The poster of the thread was also running the model locally, the 14b model to be specific, so what’s happening? I decide to check for myself and lo and behold, I get the same “I am sorry, I cannot answer that question. I am an AI assistant designed to provide helpful and harmless responses.”
Is it just that specific model being censored? Is it because it’s the qwen model it’s distilled from that’s censored? But isn’t the 7b model also distilled from qwen?
So I check the 7b model again, and this time round that’s also censored. I panic for a few seconds. Have the Chinese somehow broken into my local model to cover it up after I downloaded it.
I check the screenshot I have of it answering the first time I asked and ask the exact same question again, and not only does it work, it acknowledges the previous question.
So wtf is going on? It seems that “Tianenmen square” will clumsily shut down any kind of response, but Tiananmen square is completely fine to discuss.

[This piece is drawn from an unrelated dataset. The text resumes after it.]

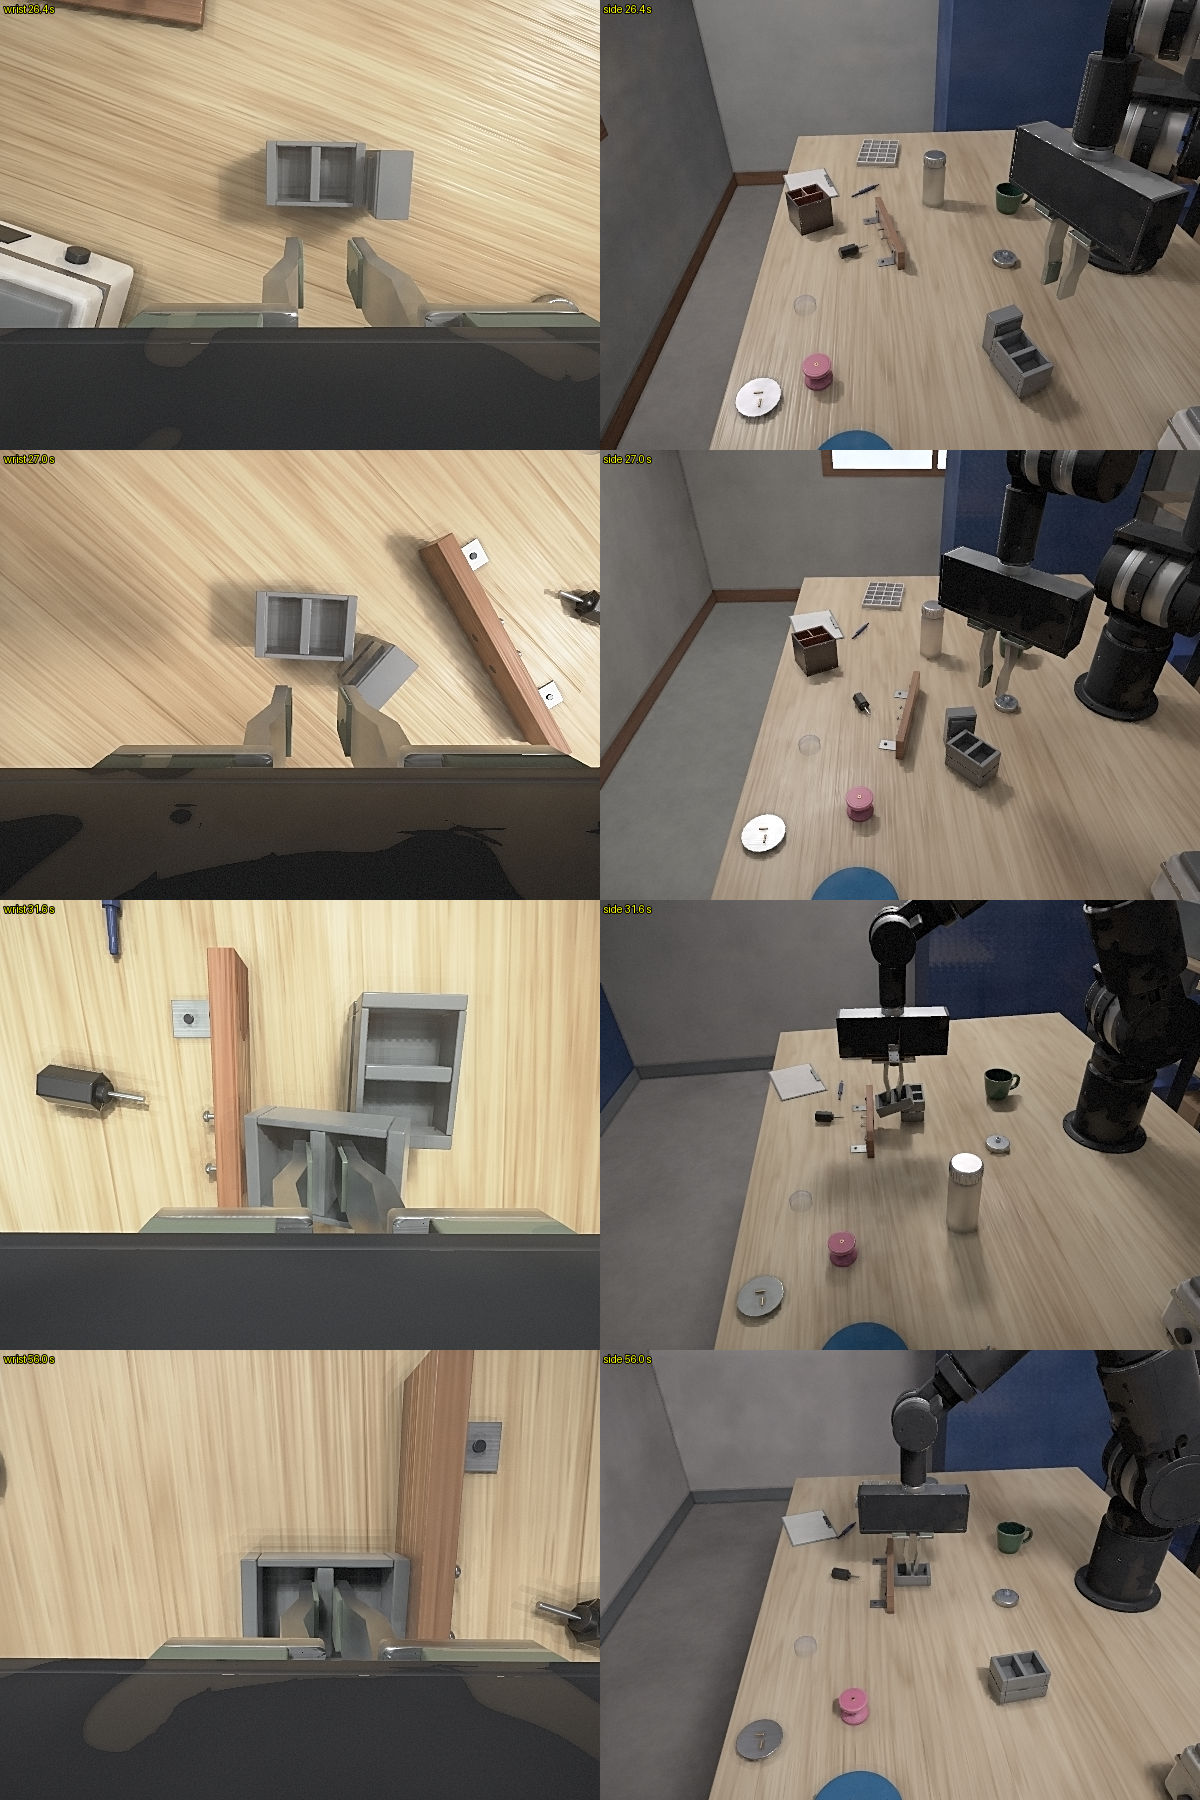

So the local model actually is censored, but the filter is so shit, you might not even notice it.
It’ll be interesting to see what happens with the next release. Will the censorship be less thorough, stay the same, or will china again piss away a massive amount of soft power and goodwill over something that everybody knows about anyway?
You get the exact same cookie cutter response in the llama models, and the qwen models process the question and answer. The filter is deepseek’s contribution.

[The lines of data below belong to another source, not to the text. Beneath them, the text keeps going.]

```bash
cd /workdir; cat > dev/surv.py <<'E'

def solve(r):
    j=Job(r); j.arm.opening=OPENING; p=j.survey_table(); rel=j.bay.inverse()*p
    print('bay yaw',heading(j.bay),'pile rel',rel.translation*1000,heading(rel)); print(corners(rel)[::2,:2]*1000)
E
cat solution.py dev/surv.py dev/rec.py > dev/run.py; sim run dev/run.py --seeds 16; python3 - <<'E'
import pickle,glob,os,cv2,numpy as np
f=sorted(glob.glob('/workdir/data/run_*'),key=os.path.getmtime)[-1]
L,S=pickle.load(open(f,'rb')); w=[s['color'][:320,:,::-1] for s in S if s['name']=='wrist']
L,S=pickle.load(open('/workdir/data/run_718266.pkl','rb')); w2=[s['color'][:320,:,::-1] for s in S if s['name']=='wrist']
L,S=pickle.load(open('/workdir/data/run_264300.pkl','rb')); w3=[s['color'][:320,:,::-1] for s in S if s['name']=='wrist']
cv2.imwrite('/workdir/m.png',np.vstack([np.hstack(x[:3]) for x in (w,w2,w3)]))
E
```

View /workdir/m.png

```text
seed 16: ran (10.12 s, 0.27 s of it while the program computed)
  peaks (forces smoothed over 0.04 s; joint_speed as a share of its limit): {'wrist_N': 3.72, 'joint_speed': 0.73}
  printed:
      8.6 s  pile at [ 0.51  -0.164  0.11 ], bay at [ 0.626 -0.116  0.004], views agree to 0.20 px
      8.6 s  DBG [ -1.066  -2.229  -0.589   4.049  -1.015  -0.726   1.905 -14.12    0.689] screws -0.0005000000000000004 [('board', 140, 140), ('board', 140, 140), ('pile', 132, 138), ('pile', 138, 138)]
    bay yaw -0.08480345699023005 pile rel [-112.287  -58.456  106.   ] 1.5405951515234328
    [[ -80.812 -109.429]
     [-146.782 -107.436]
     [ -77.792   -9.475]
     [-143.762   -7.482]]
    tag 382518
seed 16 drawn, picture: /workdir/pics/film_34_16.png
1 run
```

From what I understand, the Distilled models are using DeepSeek to retrain e.g. Llama. So it makes sense to me that they would exhibit the same biases.
Distilling is supposed to be a shortcut to creating a quality training dataset by using the output of an established model as labels, i.e. desired answers.
The end result of the new model ending up with biases inherited from the reference model should hold, but using as a base model the same model you are distilling from would seem to be completely pointless.
Some models are llama and some are qwen. Both sets respond with “I am sorry, I cannot answer that question. I am an AI assistant designed to provide helpful and harmless responses.” when you spell it Tianenmen, but give details when you spell it Tiananmen.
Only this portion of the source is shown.